Oeuvres récentes
« La question de la place de l’idéologie de la peinture dans la structure sociale entraîne inévitablement le peintre à se poser la question de la spécificité de son travail […], de l’histoire et du rôle de cette spécificité ; autrement dit à se déplacer dans une histoire stratifiée dans ses dévoilements comme dans ses refoulements, à se penser dans la dialectique des strates sédimentaires et métamorphiques qui le constituent non pas seulement dans le réel mais comme réalité dans son rapport au réel. La peinture moderne française après Braque et Picasso s’est coupée, dans l’académique École de Paris, de l’histoire des forces contradictoires qui l’avait produite ; ce que j’essaie de signaler ici, c’est que nous assistons aujourd’hui en peinture comme en littérature ou en musique, au retour en force des «monstres» de l’histoire, et à la naissance des fortes réalisations que l’on peut toujours attendre de la lutte avec ces «monstres». La question de la place et du rôle de la peinture dans la structure sociale réintroduit le travail de Louis Cane dans une problématique historique que ses aînés ont en France refoulée. Ce qui logiquement au départ s’articule pour lui sur la perspective étroitement française de l’activisme avant-gardiste des peintres de la fin des années 50, se trouve déplacé sur la mise en relief du rôle idéologique des formes symboliques dans l’histoire.
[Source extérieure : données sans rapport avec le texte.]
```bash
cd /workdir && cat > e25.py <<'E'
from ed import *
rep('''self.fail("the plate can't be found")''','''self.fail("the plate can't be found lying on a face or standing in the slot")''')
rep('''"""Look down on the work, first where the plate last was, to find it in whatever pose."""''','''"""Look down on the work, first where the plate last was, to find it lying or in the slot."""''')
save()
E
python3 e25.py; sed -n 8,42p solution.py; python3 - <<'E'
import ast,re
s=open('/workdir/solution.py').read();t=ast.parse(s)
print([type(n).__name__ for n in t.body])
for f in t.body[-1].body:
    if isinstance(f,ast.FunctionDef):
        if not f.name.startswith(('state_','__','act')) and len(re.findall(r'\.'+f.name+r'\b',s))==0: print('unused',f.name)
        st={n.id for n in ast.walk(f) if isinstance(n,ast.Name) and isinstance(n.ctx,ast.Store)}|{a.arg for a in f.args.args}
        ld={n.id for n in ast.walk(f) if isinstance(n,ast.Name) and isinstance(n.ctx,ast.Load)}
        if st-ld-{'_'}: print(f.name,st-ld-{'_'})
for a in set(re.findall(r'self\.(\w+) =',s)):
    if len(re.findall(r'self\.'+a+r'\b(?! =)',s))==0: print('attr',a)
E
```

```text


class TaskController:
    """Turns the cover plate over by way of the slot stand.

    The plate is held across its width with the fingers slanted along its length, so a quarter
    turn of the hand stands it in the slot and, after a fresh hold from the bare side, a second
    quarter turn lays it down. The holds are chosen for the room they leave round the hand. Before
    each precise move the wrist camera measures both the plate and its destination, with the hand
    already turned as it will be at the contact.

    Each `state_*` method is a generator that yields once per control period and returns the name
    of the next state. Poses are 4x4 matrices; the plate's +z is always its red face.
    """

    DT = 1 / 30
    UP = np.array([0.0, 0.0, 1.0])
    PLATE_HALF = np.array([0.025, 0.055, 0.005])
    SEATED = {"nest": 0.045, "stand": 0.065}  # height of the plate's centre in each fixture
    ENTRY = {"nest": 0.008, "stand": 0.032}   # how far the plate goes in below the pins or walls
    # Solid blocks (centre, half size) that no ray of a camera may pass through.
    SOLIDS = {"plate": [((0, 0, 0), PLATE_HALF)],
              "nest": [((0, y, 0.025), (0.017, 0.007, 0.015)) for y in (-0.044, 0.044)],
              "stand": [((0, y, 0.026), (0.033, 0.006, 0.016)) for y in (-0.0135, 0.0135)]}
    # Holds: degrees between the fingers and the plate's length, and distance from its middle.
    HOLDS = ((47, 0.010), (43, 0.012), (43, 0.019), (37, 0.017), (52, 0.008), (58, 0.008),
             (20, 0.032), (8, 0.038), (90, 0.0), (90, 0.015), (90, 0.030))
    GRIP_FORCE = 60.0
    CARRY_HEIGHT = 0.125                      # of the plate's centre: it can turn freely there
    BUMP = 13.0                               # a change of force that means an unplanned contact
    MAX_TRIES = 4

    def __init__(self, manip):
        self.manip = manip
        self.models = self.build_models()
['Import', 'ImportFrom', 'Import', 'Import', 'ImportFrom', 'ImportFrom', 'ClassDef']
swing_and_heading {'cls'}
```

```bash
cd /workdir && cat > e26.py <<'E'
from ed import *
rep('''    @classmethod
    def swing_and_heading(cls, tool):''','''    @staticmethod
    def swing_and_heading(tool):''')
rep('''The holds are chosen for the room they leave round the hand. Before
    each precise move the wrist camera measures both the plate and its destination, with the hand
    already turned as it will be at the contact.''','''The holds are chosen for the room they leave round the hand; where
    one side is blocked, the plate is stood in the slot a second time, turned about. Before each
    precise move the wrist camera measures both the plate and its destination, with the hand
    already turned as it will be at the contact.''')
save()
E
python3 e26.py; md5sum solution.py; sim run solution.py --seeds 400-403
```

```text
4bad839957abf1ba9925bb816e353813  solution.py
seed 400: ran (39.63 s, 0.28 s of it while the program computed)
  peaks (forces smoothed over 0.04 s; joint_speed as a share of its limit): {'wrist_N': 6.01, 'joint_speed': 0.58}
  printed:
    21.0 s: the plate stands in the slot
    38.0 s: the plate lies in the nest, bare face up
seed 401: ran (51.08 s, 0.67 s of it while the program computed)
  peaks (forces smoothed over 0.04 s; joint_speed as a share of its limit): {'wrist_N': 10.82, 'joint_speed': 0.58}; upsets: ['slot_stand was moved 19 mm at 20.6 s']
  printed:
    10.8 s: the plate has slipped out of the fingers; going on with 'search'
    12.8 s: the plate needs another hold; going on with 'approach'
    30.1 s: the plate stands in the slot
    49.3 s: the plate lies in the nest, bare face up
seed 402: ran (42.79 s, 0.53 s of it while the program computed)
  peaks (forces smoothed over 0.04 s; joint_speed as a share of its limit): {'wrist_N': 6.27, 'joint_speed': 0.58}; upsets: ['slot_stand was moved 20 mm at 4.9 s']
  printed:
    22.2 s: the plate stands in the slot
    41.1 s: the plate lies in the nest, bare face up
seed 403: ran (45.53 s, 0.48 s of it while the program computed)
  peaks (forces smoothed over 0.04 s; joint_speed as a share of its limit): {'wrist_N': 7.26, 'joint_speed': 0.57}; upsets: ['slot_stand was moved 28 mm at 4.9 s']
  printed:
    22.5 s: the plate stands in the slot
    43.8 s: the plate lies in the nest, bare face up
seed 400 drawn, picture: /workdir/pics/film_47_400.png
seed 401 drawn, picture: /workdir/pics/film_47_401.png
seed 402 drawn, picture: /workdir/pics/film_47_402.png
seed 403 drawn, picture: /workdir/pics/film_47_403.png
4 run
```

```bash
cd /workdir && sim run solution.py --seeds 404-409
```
[…] Je lirai cette intervention de Louis Cane de la façon suivante : ce que la peinture tend à faire connaître c’est que le nouvel espace formel symbolique qui est le sien n’est pas un élément de décoration, mais un élément de connaissance qui peut bien entendu s’accrocher sur le mur, mais dans la seule mesure où on le pénètre comme connaissance, c’est-à-dire dans la mesure où, au moment où on le regarde, on est conscient qu’on l’a aussi bien sous les pieds que sur la tête : qu’on est dedans. Pourquoi Pollock et après lui tant d’autres peintres modernes peignent-ils aussi bien devant eux que sous eux. (« à plat ») ? Pour des raisons techniques sans doute, mais pourquoi ont-ils besoin d’en passer par ces techniques ? Et que vivent-ils quand ils se trouvent ainsi peignant, sinon le fait d’être dans la peinture, dans le savoir-peint du rôle de l’espace symbolique qu’ils représentent, de l’espace où ils vivent ? […]
Privé de son support didactique, anecdotique, le découpage formel devait évidemment tôt ou tard mettre en scène l’accentuation d’un élément spécifiquement pictural : la couleur. Ce qu’il fallait alors voir, c’est que le déséquilibre (et la toute nouvelle proposition d’équilibre – d’une nouvelle sorte d’équilibre) pro- duit par la toile présentée à terre était le fait d’une nouvelle mise en espace faisant appel à l’accentuation de la couleur. Si l’on envisage le double rapport ici proposé dans un ordre qui n’est pas négligeable : 1) toile sur le mur comme déception spéculaire, 2) toile au sol comme déséquilibre du sujet spéculaire – il faut aussi penser que cette déception et ce déséquilibre se produisent dans le réel, que c’est la rencontre du sujet (de l’amateur) avec cette réalité autre, surprenante, que lui pro- pose la peinture, qui détermine le faux pas (le faut pas) et le déséquilibre. Bien entendu nous vivons et nous pensons cet équilibre auquel nous sommes si habitués, que nous croyons ne pas y penser, et de la même façon nous pensons, nous sommes mis dans l’obligation de penser cette rencontre avec ce réel peint qui vient bouleverser notre équilibre naturel. […]
Les toiles qu’expose aujourd’hui Daniel Templon démontrent magnifiquement le chemin que peut prendre la résolution d’un tel conflit dans le ressaisissement des forces qui le constituent. Le conflit formel se dénoue et se déploie dans le seul espace qui puisse lui donner la mesure des forces subjectives qui évidemment, de multiples façons, l’investissent : la couleur […] et son excès qui vient flamber les formes […].